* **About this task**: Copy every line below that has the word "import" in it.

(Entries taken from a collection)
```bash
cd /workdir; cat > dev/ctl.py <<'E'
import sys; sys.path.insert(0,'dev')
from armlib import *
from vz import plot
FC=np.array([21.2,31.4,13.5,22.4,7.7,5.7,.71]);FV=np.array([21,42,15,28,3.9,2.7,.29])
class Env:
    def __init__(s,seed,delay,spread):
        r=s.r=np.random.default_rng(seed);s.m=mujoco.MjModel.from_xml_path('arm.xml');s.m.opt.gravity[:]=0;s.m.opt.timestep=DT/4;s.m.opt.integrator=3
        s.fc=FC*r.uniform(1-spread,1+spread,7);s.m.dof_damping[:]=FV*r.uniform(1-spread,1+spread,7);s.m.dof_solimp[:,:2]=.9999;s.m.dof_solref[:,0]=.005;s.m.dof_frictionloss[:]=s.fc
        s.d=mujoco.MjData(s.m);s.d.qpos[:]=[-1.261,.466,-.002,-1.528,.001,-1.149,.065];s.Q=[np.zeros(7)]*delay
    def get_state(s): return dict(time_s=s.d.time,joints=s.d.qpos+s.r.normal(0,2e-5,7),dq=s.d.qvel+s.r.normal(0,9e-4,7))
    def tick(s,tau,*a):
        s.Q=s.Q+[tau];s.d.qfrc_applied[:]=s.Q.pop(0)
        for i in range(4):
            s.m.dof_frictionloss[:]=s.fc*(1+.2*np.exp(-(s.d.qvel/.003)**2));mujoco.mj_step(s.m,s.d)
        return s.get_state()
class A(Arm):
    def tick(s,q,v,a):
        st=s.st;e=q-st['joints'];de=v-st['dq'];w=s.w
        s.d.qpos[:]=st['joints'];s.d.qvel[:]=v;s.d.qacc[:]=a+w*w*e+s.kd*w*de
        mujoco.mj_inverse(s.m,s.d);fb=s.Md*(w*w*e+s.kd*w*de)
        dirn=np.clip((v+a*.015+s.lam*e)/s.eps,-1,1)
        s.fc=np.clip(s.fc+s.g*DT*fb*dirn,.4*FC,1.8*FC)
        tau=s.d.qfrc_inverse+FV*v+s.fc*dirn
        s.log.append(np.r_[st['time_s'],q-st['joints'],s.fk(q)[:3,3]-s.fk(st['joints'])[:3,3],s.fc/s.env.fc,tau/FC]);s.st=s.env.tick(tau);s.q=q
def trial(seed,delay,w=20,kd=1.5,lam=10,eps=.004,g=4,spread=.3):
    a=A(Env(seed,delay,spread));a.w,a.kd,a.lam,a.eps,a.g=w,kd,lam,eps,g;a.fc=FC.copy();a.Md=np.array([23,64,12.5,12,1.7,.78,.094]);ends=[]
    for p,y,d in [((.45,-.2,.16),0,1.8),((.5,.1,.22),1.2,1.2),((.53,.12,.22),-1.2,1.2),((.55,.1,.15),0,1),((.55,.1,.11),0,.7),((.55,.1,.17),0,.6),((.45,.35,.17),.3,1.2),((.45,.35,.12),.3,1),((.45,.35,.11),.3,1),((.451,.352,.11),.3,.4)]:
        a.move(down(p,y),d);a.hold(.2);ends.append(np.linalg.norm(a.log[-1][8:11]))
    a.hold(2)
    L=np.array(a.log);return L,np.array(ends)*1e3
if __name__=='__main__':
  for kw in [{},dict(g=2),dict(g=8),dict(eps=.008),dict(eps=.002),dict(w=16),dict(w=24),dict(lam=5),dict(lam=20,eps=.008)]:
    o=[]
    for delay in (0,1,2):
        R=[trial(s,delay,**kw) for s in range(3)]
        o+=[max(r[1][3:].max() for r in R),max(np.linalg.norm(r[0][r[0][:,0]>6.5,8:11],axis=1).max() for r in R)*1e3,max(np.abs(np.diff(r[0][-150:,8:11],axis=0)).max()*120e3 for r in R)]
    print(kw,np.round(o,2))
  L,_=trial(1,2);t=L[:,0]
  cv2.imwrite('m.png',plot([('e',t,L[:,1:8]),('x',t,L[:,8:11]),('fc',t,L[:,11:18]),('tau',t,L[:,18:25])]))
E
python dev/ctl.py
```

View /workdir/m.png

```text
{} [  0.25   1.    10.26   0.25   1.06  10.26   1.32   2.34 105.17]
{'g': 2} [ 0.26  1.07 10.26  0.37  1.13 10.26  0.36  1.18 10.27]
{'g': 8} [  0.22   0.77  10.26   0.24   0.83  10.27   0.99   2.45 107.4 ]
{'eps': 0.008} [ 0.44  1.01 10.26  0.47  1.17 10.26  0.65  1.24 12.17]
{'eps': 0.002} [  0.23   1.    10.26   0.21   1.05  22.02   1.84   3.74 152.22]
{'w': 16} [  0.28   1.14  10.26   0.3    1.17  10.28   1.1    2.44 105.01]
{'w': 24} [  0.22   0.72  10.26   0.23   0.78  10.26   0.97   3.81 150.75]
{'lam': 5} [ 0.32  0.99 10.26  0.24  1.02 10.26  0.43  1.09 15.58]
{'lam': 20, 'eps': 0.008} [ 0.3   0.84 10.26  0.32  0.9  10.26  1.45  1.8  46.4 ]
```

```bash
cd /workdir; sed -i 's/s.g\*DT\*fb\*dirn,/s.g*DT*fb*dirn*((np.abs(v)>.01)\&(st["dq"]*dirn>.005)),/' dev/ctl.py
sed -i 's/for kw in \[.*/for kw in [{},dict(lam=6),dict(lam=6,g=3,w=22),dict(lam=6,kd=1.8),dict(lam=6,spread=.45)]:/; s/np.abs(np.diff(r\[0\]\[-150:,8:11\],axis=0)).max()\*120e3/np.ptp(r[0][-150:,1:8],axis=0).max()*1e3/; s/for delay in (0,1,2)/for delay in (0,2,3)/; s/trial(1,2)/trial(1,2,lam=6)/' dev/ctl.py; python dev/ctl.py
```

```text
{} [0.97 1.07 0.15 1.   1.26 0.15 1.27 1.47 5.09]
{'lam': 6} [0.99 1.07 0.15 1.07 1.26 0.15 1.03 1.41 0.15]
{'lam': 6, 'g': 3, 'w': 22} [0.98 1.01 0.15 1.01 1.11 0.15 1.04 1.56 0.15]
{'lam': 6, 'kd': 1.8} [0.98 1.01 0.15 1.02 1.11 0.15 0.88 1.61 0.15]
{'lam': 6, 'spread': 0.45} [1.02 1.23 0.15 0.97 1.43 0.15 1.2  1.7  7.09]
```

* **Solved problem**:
import sys; sys.path.insert(0,'dev')
from armlib import *
from vz import plot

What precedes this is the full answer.